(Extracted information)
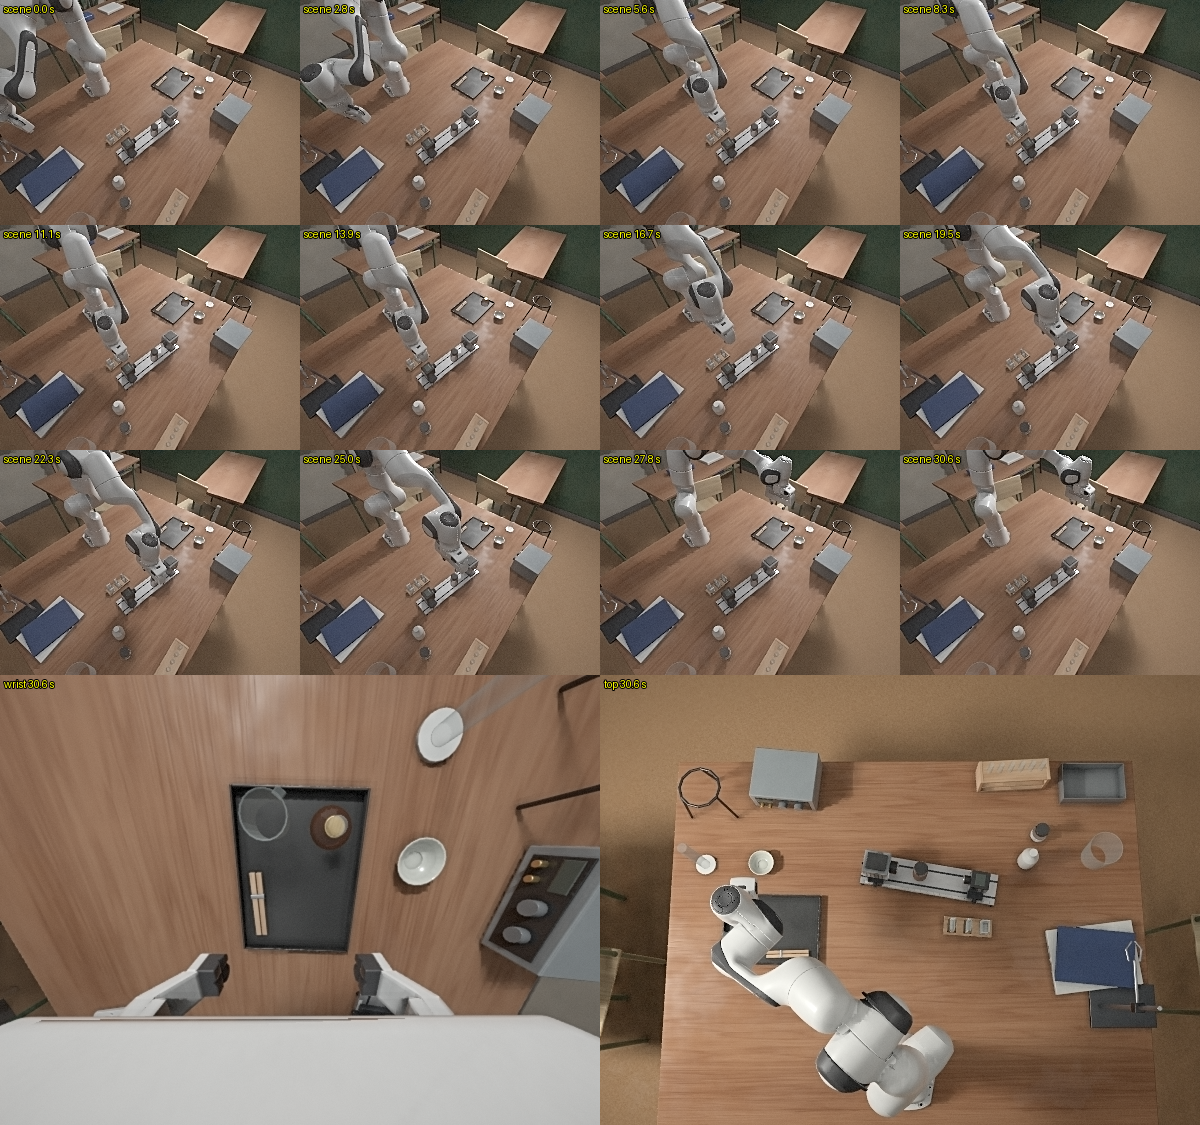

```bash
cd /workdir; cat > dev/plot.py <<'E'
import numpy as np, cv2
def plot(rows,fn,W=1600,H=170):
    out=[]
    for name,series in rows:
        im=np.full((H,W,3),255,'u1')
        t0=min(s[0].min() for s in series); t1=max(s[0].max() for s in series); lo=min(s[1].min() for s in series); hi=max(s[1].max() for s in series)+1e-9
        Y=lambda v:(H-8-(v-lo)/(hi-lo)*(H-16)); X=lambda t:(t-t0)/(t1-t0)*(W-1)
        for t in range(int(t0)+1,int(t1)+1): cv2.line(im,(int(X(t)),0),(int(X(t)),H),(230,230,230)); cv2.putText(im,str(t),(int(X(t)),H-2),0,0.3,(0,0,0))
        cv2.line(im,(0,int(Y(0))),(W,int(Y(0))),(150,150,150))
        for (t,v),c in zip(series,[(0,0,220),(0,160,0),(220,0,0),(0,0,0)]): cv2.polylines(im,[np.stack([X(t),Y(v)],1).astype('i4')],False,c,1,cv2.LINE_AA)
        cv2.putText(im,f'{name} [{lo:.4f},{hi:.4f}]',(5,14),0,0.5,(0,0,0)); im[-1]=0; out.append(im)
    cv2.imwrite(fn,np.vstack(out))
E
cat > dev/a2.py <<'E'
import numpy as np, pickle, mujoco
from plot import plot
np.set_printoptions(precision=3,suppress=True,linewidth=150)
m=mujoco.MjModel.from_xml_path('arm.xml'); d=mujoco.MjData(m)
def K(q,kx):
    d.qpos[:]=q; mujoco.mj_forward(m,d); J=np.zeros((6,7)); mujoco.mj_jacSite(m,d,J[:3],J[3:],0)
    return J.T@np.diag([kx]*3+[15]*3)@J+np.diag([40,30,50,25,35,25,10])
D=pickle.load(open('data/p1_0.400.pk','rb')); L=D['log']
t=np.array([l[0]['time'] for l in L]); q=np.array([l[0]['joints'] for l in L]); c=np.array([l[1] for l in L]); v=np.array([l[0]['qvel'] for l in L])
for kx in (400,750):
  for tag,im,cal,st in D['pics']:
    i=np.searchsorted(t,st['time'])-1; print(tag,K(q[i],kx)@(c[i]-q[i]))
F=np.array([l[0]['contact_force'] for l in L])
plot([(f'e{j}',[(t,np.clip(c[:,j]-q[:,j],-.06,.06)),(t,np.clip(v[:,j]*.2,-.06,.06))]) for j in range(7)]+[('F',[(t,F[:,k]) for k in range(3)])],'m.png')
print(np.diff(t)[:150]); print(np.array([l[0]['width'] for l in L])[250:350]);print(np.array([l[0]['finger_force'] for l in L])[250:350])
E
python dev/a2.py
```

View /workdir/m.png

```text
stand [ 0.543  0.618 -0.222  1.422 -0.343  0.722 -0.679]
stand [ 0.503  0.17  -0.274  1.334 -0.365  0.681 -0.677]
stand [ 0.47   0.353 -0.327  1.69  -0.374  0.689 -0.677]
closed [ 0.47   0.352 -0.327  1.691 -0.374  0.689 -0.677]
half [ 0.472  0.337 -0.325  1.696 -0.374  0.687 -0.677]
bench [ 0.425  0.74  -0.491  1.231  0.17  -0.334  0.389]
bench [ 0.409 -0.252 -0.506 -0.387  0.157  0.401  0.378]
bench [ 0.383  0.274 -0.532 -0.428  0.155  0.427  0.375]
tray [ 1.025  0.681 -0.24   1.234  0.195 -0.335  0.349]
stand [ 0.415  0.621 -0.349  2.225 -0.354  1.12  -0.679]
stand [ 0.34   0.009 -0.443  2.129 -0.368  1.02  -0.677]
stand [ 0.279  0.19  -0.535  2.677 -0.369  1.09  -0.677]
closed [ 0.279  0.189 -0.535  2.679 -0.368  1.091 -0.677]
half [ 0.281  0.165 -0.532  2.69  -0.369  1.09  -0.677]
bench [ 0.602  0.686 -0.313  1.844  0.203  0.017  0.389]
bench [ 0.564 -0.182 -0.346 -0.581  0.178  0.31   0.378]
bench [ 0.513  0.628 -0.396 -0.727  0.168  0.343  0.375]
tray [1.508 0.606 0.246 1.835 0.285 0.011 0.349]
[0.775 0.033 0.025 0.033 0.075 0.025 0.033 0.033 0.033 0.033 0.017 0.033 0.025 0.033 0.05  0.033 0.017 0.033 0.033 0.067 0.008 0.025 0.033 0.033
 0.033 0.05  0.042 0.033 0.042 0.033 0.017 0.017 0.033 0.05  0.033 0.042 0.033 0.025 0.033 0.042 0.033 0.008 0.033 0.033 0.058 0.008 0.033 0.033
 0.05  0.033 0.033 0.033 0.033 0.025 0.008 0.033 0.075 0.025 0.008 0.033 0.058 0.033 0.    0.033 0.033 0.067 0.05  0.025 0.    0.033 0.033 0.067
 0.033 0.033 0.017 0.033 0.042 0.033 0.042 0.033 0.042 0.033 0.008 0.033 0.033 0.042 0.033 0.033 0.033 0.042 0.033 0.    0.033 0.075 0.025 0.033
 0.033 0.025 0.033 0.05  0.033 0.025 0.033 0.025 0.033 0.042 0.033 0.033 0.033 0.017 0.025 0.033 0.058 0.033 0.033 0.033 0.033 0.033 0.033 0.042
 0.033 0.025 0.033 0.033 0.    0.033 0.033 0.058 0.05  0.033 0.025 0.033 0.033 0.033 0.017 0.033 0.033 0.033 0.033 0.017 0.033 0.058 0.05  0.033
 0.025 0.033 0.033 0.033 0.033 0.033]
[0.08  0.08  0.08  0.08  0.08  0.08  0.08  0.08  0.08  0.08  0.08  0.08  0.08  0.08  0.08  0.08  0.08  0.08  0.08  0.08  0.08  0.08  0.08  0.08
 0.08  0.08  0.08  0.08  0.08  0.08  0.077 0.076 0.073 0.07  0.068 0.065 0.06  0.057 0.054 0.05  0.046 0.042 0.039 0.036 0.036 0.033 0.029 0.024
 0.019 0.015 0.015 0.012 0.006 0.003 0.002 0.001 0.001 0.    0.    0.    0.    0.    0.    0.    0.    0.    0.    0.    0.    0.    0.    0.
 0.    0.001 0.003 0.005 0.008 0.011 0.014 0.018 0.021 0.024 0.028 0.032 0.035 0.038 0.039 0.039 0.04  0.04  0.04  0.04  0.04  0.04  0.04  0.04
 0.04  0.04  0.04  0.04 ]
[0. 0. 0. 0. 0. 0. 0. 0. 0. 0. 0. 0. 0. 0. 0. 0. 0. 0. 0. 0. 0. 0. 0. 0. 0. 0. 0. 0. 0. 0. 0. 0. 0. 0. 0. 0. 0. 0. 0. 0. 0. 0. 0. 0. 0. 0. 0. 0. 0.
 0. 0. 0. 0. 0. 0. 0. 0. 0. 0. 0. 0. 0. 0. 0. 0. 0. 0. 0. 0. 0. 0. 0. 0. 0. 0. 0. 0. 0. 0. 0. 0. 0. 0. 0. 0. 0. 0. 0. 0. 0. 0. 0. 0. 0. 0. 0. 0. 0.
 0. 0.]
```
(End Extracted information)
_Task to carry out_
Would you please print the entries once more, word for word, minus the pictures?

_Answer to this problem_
```bash
cd /workdir; cat > dev/plot.py <<'E'
import numpy as np, cv2
def plot(rows,fn,W=1600,H=170):
    out=[]
    for name,series in rows:
        im=np.full((H,W,3),255,'u1')
        t0=min(s[0].min() for s in series); t1=max(s[0].max() for s in series); lo=min(s[1].min() for s in series); hi=max(s[1].max() for s in series)+1e-9
        Y=lambda v:(H-8-(v-lo)/(hi-lo)*(H-16)); X=lambda t:(t-t0)/(t1-t0)*(W-1)
        for t in range(int(t0)+1,int(t1)+1): cv2.line(im,(int(X(t)),0),(int(X(t)),H),(230,230,230)); cv2.putText(im,str(t),(int(X(t)),H-2),0,0.3,(0,0,0))
        cv2.line(im,(0,int(Y(0))),(W,int(Y(0))),(150,150,150))
        for (t,v),c in zip(series,[(0,0,220),(0,160,0),(220,0,0),(0,0,0)]): cv2.polylines(im,[np.stack([X(t),Y(v)],1).astype('i4')],False,c,1,cv2.LINE_AA)
        cv2.putText(im,f'{name} [{lo:.4f},{hi:.4f}]',(5,14),0,0.5,(0,0,0)); im[-1]=0; out.append(im)
    cv2.imwrite(fn,np.vstack(out))
E
cat > dev/a2.py <<'E'
import numpy as np, pickle, mujoco
from plot import plot
np.set_printoptions(precision=3,suppress=True,linewidth=150)
m=mujoco.MjModel.from_xml_path('arm.xml'); d=mujoco.MjData(m)
def K(q,kx):
    d.qpos[:]=q; mujoco.mj_forward(m,d); J=np.zeros((6,7)); mujoco.mj_jacSite(m,d,J[:3],J[3:],0)
    return J.T@np.diag([kx]*3+[15]*3)@J+np.diag([40,30,50,25,35,25,10])
D=pickle.load(open('data/p1_0.400.pk','rb')); L=D['log']
t=np.array([l[0]['time'] for l in L]); q=np.array([l[0]['joints'] for l in L]); c=np.array([l[1] for l in L]); v=np.array([l[0]['qvel'] for l in L])
for kx in (400,750):
  for tag,im,cal,st in D['pics']:
    i=np.searchsorted(t,st['time'])-1; print(tag,K(q[i],kx)@(c[i]-q[i]))
F=np.array([l[0]['contact_force'] for l in L])
plot([(f'e{j}',[(t,np.clip(c[:,j]-q[:,j],-.06,.06)),(t,np.clip(v[:,j]*.2,-.06,.06))]) for j in range(7)]+[('F',[(t,F[:,k]) for k in range(3)])],'m.png')
print(np.diff(t)[:150]); print(np.array([l[0]['width'] for l in L])[250:350]);print(np.array([l[0]['finger_force'] for l in L])[250:350])
E
python dev/a2.py
```

View /workdir/m.png

```text
stand [ 0.543  0.618 -0.222  1.422 -0.343  0.722 -0.679]
stand [ 0.503  0.17  -0.274  1.334 -0.365  0.681 -0.677]
stand [ 0.47   0.353 -0.327  1.69  -0.374  0.689 -0.677]
closed [ 0.47   0.352 -0.327  1.691 -0.374  0.689 -0.677]
half [ 0.472  0.337 -0.325  1.696 -0.374  0.687 -0.677]
bench [ 0.425  0.74  -0.491  1.231  0.17  -0.334  0.389]
bench [ 0.409 -0.252 -0.506 -0.387  0.157  0.401  0.378]
bench [ 0.383  0.274 -0.532 -0.428  0.155  0.427  0.375]
tray [ 1.025  0.681 -0.24   1.234  0.195 -0.335  0.349]
stand [ 0.415  0.621 -0.349  2.225 -0.354  1.12  -0.679]
stand [ 0.34   0.009 -0.443  2.129 -0.368  1.02  -0.677]
stand [ 0.279  0.19  -0.535  2.677 -0.369  1.09  -0.677]
closed [ 0.279  0.189 -0.535  2.679 -0.368  1.091 -0.677]
half [ 0.281  0.165 -0.532  2.69  -0.369  1.09  -0.677]
bench [ 0.602  0.686 -0.313  1.844  0.203  0.017  0.389]
bench [ 0.564 -0.182 -0.346 -0.581  0.178  0.31   0.378]
bench [ 0.513  0.628 -0.396 -0.727  0.168  0.343  0.375]
tray [1.508 0.606 0.246 1.835 0.285 0.011 0.349]
[0.775 0.033 0.025 0.033 0.075 0.025 0.033 0.033 0.033 0.033 0.017 0.033 0.025 0.033 0.05  0.033 0.017 0.033 0.033 0.067 0.008 0.025 0.033 0.033
 0.033 0.05  0.042 0.033 0.042 0.033 0.017 0.017 0.033 0.05  0.033 0.042 0.033 0.025 0.033 0.042 0.033 0.008 0.033 0.033 0.058 0.008 0.033 0.033
 0.05  0.033 0.033 0.033 0.033 0.025 0.008 0.033 0.075 0.025 0.008 0.033 0.058 0.033 0.    0.033 0.033 0.067 0.05  0.025 0.    0.033 0.033 0.067
 0.033 0.033 0.017 0.033 0.042 0.033 0.042 0.033 0.042 0.033 0.008 0.033 0.033 0.042 0.033 0.033 0.033 0.042 0.033 0.    0.033 0.075 0.025 0.033
 0.033 0.025 0.033 0.05  0.033 0.025 0.033 0.025 0.033 0.042 0.033 0.033 0.033 0.017 0.025 0.033 0.058 0.033 0.033 0.033 0.033 0.033 0.033 0.042
 0.033 0.025 0.033 0.033 0.    0.033 0.033 0.058 0.05  0.033 0.025 0.033 0.033 0.033 0.017 0.033 0.033 0.033 0.033 0.017 0.033 0.058 0.05  0.033
 0.025 0.033 0.033 0.033 0.033 0.033]
[0.08  0.08  0.08  0.08  0.08  0.08  0.08  0.08  0.08  0.08  0.08  0.08  0.08  0.08  0.08  0.08  0.08  0.08  0.08  0.08  0.08  0.08  0.08  0.08
 0.08  0.08  0.08  0.08  0.08  0.08  0.077 0.076 0.073 0.07  0.068 0.065 0.06  0.057 0.054 0.05  0.046 0.042 0.039 0.036 0.036 0.033 0.029 0.024
 0.019 0.015 0.015 0.012 0.006 0.003 0.002 0.001 0.001 0.    0.    0.    0.    0.    0.    0.    0.    0.    0.    0.    0.    0.    0.    0.
 0.    0.001 0.003 0.005 0.008 0.011 0.014 0.018 0.021 0.024 0.028 0.032 0.035 0.038 0.039 0.039 0.04  0.04  0.04  0.04  0.04  0.04  0.04  0.04
 0.04  0.04  0.04  0.04 ]
[0. 0. 0. 0. 0. 0. 0. 0. 0. 0. 0. 0. 0. 0. 0. 0. 0. 0. 0. 0. 0. 0. 0. 0. 0. 0. 0. 0. 0. 0. 0. 0. 0. 0. 0. 0. 0. 0. 0. 0. 0. 0. 0. 0. 0. 0. 0. 0. 0.
 0. 0. 0. 0. 0. 0. 0. 0. 0. 0. 0. 0. 0. 0. 0. 0. 0. 0. 0. 0. 0. 0. 0. 0. 0. 0. 0. 0. 0. 0. 0. 0. 0. 0. 0. 0. 0. 0. 0. 0. 0. 0. 0. 0. 0. 0. 0. 0. 0.
 0. 0.]
```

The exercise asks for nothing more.